DISPLAYINEnglish - Spanish
- 469. Dans une communication datée du 3 septembre 1992, la Confédération démocratique du travail (CDT) a présenté une plainte en violation des droits syndicaux contre le gouvernement du Maroc.
- 470. A sa réunion de février 1993 (voir 286e rapport, paragr. 10), le comité a observé que, en dépit du temps écoulé depuis le dépôt de la plainte, il n'avait toujours pas reçu les observations et informations du gouvernement. Le comité a attiré l'attention du gouvernement sur le fait que, conformément à la règle de procédure établie au paragraphe 17 de son 127e rapport, il pourrait présenter un rapport sur le fond de l'affaire en instance, même si les observations du gouvernement n'étaient pas reçues à temps. Depuis cet appel pressant, le comité a reçu certaines observations du gouvernement sur cette affaire dans une communication du 19 mai 1993.
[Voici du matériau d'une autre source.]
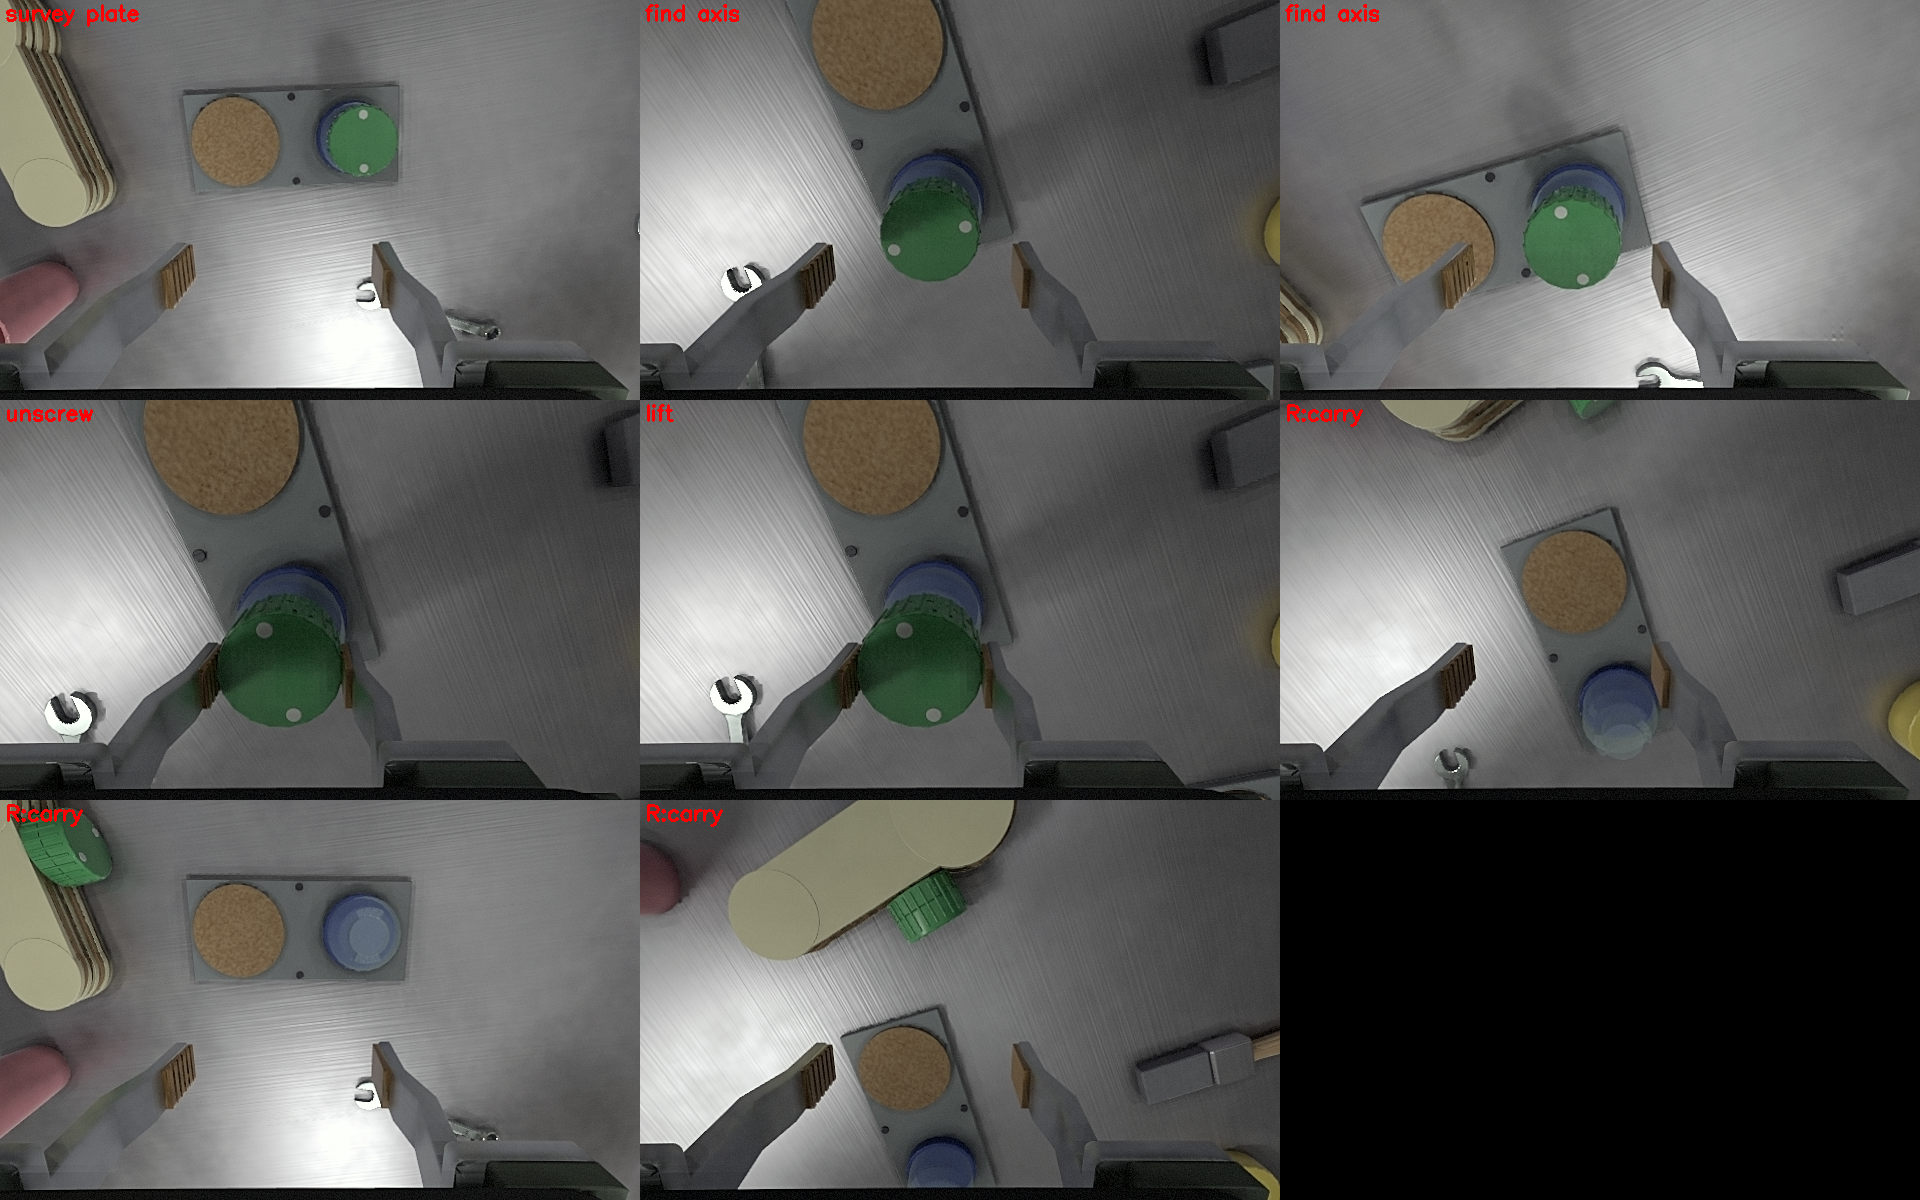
- 471. Le Maroc n'a pas ratifié la convention (no 87) sur la liberté syndicale et la protection du droit syndical, 1948; en revanche, il a ratifié la convention (no 98) sur le droit d'organisation et de négociation collective, 1949.
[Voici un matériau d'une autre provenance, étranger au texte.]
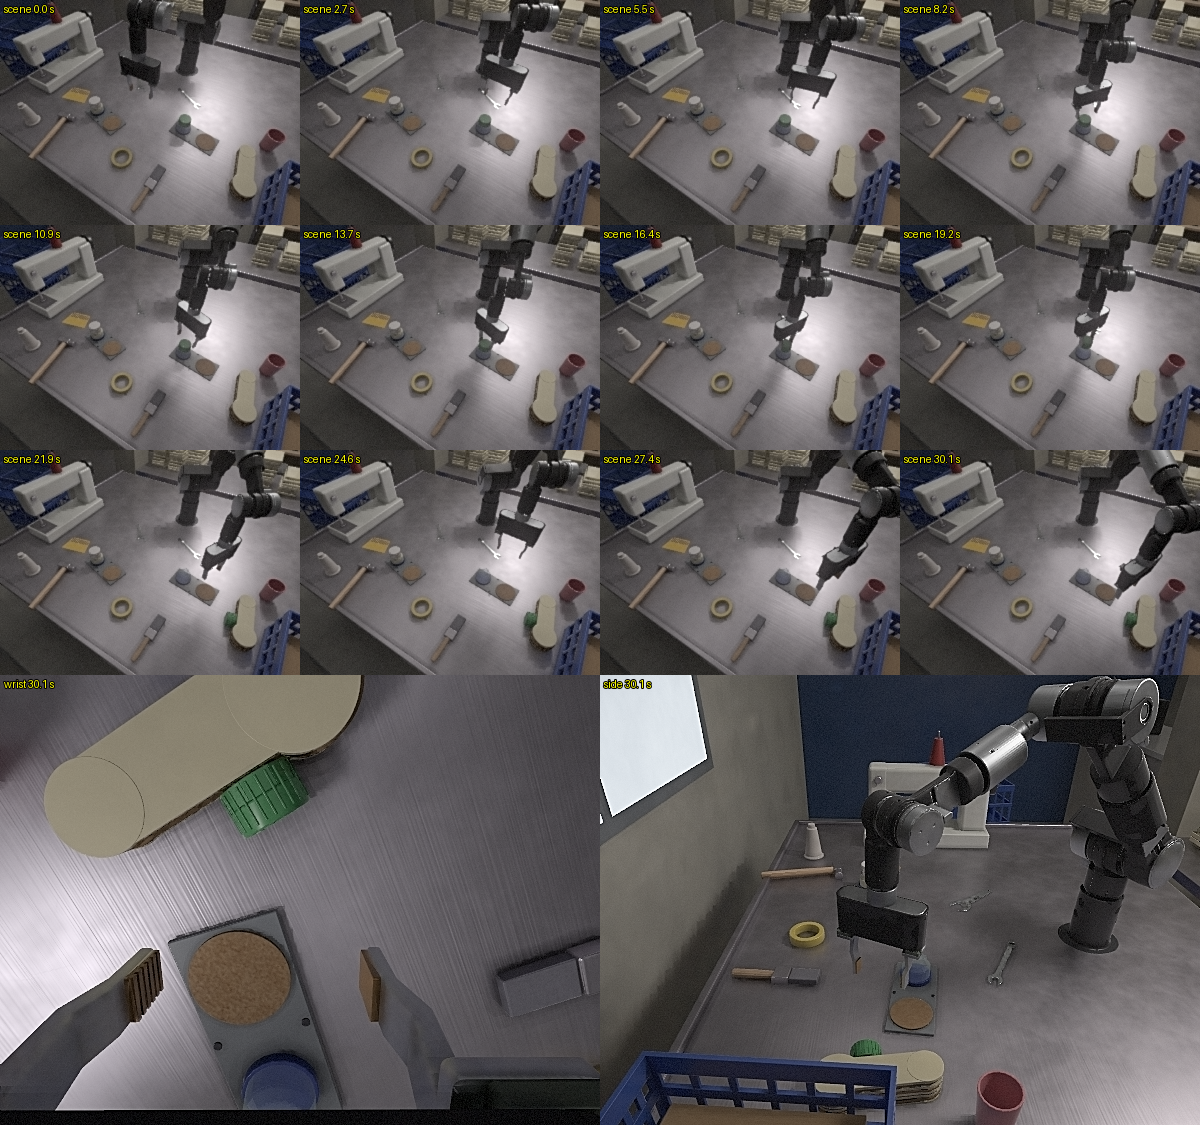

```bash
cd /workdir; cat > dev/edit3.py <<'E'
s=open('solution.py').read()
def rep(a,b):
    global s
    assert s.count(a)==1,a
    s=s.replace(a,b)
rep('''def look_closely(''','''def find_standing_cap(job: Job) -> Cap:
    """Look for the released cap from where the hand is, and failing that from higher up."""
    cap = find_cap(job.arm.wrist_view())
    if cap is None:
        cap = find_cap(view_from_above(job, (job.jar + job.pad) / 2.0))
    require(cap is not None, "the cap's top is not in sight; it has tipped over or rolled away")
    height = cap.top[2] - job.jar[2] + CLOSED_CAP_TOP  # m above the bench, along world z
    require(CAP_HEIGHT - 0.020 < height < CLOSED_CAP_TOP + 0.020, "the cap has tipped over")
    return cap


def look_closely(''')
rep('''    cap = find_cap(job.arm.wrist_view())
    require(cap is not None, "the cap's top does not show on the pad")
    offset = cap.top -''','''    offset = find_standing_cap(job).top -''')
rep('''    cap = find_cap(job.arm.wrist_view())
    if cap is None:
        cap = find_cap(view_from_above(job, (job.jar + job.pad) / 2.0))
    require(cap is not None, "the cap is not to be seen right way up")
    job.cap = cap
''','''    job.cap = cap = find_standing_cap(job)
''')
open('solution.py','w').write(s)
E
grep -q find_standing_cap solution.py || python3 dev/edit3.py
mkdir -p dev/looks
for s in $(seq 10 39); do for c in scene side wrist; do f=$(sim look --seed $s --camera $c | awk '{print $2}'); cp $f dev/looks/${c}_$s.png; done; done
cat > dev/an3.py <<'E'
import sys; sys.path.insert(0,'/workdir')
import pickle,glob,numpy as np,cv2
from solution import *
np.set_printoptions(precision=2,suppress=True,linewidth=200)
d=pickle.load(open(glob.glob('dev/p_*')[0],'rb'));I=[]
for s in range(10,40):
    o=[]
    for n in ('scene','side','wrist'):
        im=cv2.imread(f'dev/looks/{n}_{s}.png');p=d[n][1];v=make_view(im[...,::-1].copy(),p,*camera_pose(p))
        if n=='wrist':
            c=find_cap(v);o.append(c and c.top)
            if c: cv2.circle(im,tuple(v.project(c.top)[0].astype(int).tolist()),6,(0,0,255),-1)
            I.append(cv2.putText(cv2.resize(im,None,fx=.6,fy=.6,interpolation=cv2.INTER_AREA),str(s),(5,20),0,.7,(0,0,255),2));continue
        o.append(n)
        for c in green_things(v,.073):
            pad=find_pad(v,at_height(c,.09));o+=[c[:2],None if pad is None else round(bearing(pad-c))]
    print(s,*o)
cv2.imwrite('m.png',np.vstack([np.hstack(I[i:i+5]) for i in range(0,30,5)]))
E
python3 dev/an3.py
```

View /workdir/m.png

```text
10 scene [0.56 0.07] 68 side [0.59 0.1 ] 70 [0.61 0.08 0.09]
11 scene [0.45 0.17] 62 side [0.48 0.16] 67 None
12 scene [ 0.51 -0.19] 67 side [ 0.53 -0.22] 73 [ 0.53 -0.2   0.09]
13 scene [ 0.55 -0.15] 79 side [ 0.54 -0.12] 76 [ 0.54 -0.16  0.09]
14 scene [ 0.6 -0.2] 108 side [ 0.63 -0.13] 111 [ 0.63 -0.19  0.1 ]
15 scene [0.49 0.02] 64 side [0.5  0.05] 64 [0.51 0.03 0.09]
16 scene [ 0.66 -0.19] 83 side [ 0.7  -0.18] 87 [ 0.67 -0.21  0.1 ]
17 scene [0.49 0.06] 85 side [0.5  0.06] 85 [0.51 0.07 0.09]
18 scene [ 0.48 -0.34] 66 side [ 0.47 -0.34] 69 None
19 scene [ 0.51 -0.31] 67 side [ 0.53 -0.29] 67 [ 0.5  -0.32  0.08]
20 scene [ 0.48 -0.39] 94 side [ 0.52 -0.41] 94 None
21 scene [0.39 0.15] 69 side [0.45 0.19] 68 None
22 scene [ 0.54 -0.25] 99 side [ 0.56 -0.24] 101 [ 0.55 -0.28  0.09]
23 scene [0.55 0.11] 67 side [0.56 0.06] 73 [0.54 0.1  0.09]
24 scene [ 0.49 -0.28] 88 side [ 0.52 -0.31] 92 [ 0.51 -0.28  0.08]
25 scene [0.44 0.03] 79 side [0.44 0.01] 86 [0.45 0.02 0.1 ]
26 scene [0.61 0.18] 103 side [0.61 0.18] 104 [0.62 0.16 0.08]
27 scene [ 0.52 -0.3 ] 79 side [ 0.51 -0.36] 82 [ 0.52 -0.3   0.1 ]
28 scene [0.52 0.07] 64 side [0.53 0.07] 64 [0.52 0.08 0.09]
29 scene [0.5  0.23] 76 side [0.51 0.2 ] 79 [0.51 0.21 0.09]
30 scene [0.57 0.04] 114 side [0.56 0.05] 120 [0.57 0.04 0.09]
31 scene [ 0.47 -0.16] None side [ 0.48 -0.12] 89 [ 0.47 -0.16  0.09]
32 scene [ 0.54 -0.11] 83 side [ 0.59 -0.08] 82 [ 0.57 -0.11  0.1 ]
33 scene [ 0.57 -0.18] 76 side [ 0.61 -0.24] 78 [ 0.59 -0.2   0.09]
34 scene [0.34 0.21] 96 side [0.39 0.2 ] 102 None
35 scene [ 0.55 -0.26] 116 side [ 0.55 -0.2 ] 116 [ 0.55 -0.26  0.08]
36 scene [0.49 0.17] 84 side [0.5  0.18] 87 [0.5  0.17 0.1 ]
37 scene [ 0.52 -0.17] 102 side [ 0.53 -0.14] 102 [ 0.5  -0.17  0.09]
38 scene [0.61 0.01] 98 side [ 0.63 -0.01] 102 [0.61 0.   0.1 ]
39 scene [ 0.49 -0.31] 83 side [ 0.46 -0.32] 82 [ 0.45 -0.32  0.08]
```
A. Allégations de l'organisation plaignante
A. Allégations de l'organisation plaignante
- 472. Dans sa communication du 3 septembre 1992, la Confédération démocratique du travail (CDT) allègue des violations du droit d'expression et des entraves à l'exercice des activités syndicales.
- 473. La CDT relate que, le 2 septembre 1992, les autorités de la ville de Casablanca ont fait irruption dans le siège de l'organisation et ont fait appel à des pompiers pour enlever et confisquer les affiches de la CDT qui avaient été apposées sur les murs de l'immeuble. La CDT estime que les autorités de Casablanca ont ainsi violé l'un des droits de l'homme les plus fondamentaux ainsi que les droits syndicaux.
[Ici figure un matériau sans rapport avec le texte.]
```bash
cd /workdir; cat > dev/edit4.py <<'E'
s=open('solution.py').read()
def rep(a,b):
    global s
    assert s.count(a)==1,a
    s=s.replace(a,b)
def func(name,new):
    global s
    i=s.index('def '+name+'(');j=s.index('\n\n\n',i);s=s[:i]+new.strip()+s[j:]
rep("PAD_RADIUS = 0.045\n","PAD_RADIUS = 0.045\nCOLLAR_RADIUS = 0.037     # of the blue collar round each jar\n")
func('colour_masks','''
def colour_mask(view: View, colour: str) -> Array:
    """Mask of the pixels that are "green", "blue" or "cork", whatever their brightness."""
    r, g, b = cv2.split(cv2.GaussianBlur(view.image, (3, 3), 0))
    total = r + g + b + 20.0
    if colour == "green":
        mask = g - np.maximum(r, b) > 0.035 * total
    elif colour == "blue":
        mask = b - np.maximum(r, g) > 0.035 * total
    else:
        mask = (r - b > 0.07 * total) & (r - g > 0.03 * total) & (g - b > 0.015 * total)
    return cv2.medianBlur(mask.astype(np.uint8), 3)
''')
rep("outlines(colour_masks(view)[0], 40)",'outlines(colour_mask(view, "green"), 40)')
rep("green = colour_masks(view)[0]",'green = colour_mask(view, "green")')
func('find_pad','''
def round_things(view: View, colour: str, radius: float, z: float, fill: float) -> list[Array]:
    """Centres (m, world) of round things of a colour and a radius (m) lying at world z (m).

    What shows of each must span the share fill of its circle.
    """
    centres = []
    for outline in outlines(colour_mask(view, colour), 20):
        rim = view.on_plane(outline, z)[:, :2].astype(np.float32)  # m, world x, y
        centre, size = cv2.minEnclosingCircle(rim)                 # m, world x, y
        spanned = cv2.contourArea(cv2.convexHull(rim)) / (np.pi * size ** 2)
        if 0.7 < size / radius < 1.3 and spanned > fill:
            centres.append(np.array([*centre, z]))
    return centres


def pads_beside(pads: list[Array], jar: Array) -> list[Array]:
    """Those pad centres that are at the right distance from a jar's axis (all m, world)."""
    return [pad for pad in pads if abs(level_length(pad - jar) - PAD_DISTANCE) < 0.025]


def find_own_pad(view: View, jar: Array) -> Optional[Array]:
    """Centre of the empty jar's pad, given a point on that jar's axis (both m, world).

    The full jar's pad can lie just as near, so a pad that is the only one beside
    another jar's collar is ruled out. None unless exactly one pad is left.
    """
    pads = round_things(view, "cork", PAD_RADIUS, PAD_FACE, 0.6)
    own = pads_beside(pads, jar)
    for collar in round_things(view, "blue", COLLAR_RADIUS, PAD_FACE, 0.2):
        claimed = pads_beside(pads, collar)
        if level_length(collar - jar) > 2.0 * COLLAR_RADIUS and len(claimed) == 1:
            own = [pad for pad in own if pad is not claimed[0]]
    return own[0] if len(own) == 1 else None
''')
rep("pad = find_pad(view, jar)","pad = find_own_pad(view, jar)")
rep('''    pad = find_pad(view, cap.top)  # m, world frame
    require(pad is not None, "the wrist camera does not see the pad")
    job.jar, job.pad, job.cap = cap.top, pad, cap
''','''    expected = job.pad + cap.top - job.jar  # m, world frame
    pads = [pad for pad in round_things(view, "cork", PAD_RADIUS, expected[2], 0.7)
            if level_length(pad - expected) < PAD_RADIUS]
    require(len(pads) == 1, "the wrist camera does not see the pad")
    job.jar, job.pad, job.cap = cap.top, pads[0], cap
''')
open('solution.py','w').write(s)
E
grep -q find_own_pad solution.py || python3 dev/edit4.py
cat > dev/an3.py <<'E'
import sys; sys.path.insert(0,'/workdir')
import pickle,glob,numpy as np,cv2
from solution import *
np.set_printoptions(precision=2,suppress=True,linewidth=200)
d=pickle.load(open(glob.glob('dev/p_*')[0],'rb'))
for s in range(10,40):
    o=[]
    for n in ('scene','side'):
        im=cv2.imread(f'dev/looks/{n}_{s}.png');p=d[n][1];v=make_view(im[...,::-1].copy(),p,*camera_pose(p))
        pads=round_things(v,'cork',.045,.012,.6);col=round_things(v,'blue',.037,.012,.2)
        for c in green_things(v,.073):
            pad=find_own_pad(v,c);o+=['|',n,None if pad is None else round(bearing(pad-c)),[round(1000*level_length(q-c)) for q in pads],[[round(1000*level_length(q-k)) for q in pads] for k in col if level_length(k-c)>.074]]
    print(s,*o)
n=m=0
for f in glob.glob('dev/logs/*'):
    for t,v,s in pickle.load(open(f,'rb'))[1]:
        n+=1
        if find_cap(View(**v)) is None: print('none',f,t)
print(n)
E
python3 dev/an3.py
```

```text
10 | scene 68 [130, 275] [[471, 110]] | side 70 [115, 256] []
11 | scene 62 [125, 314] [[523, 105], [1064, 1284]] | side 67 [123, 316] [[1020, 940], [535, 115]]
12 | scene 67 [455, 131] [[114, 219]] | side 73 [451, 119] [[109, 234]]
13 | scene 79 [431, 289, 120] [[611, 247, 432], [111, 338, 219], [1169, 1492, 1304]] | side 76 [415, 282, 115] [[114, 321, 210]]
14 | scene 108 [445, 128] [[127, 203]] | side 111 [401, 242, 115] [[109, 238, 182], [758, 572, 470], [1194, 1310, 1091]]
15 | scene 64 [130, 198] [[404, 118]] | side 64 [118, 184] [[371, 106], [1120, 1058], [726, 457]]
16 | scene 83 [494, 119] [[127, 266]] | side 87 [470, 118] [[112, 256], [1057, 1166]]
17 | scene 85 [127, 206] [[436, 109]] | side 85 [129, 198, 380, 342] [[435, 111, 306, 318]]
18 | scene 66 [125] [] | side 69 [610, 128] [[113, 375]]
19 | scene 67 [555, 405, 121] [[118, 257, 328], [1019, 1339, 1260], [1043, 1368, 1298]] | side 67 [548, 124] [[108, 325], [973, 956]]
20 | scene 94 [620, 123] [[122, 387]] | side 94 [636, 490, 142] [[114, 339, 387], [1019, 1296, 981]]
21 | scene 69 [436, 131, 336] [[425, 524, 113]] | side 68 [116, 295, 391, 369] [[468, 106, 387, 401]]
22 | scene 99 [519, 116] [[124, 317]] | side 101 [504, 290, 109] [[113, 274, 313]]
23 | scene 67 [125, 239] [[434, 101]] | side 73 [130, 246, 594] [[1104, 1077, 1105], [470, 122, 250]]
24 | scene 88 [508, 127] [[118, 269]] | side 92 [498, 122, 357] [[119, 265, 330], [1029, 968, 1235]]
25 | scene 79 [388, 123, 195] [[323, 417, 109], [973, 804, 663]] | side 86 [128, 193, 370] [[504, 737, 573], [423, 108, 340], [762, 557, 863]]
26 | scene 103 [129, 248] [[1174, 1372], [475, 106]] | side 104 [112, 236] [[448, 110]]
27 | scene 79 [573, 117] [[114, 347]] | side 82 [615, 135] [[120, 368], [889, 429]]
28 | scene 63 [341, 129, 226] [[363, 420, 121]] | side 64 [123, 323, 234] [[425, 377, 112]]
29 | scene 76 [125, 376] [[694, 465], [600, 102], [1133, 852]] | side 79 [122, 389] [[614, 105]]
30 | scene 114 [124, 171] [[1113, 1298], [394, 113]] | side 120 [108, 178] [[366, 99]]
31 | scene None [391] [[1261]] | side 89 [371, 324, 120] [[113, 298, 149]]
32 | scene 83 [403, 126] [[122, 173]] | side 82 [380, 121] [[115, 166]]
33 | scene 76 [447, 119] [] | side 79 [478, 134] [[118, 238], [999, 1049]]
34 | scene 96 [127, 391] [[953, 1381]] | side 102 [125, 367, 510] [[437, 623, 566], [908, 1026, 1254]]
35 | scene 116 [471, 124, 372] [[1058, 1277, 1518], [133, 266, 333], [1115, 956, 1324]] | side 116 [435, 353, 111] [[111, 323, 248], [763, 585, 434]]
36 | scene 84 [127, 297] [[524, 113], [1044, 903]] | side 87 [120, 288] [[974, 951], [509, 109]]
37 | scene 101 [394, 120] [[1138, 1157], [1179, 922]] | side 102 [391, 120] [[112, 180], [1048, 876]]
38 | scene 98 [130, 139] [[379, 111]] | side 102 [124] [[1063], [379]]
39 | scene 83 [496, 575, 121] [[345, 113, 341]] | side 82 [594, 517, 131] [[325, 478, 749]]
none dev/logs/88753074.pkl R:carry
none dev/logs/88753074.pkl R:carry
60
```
- 474. L'organisation explique que les affiches en question exprimaient la position de la CDT vis-à-vis du projet de nouvelle Constitution qui allait faire l'objet d'un référendum en date du 4 septembre 1992. Le Conseil national de la CDT avait appelé au boycottage du référendum pour des raisons qui ont été indiquées dans une déclaration du Conseil national de la CDT.
- 475. Dans la ville de Mecknes, les autorités auraient également tenté de faire enlever un tableau d'affichage de l'entrée de l'immeuble de la CDT. Les messages au tableau appelaient également au boycottage du référendum et exprimaient le point de vue de la CDT.
- 476. La CDT indique que, lorsqu'il distribuait des tracts contenant la déclaration du Conseil national dans le département de Mecknes, M. Mobarak Abdel Aziz, un responsable syndicaliste, a été arrêté.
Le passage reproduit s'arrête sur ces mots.